The syllabus expects candidates to recognise **seven programming paradigms**, understand their key characteristics, and be able to relate each paradigm to other parts of the course (hardware, data representation, system software, security, SDLC, etc.). This note focuses on the **low‑level paradigms** (machine language and assembly language) while giving concise over‑views of the other six paradigms and explicitly linking low‑level concepts to the rest of the syllabus.

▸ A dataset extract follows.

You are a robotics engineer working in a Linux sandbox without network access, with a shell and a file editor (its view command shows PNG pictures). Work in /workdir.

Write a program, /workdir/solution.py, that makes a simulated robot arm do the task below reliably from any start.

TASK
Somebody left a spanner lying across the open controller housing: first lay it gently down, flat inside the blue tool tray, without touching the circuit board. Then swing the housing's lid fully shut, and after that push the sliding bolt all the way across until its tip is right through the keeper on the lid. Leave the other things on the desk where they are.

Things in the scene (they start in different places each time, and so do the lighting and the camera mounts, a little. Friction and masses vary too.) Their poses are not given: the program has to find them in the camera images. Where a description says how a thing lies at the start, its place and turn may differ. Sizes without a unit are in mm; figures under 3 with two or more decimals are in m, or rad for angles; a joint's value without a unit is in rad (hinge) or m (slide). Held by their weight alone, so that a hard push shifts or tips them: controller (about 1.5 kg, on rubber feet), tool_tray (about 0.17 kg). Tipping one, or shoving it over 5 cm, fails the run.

| Paradigm | Typical Languages | Key Idea | Contrast with Low‑level |
|---|---|---|---|
| Procedural | C, Pascal, BASIC | Programs are a sequence of procedures/functions that manipulate data. | Uses abstractions such as functions and control structures; hides register‑level detail. |
| Object‑oriented | Java, Python, C++ | Data and behaviour are bundled into objects; supports inheritance and polymorphism. | Encapsulation abstracts away memory layout; low‑level code must manage layout manually. |
| Functional | Haskell, Lisp, F# | Computation is expressed as evaluation of pure functions; immutable data. | No explicit state or registers; low‑level code manipulates mutable registers directly. |
| Logical | Prolog | Programs consist of facts and rules; execution is based on logical inference. | Logical resolution is high‑level; low‑level code implements the inference engine in hardware. |
| Event‑driven | JavaScript (browsers), Visual Basic | Control flow is determined by events (user actions, messages). | Event‑loop is usually built on OS interrupt handling – a low‑level mechanism. |
| Concurrent / Parallel | Go, Java threads, OpenMP | Multiple threads or processes execute simultaneously, sharing resources. | Concurrency is realised by CPU scheduling, interrupts and atomic instructions – all low‑level concepts. |
| Low‑level (Machine & Assembly) | Machine language, Assembly language (e.g., x86, ARM) | Programming with little or no abstraction from the hardware. | Direct manipulation of registers, memory addresses and CPU instructions. |
| Characteristic | Explanation |
|---|---|
| Direct hardware manipulation | Registers, memory locations and I/O ports are accessed explicitly. |
| One‑to‑one mapping to machine operations | Each source statement usually becomes a single CPU instruction. |
| Minimal runtime overhead | Very fast execution; no garbage collector or virtual machine. |
| Platform specificity | Code is tied to a particular instruction set architecture (ISA). |
| Steep learning curve | Programs are harder to read, write and maintain. |
A machine instruction consists of an opcode (the operation to perform) and one or more operand fields (register numbers, memory addresses, or immediate data).
Example 16‑bit instruction format (generic):
$$\text{Instruction}= \underbrace{\text{opcode}}_{4\text{ bits}} \;\underbrace{\text{address}}_{12\text{ bits}}$$Because writing directly in binary is impractical for humans, assemblers and compilers generate machine code automatically.
Assembly replaces binary op‑codes with readable symbols and allows symbolic names for data locations. The syllabus requires knowledge of **five addressing modes**.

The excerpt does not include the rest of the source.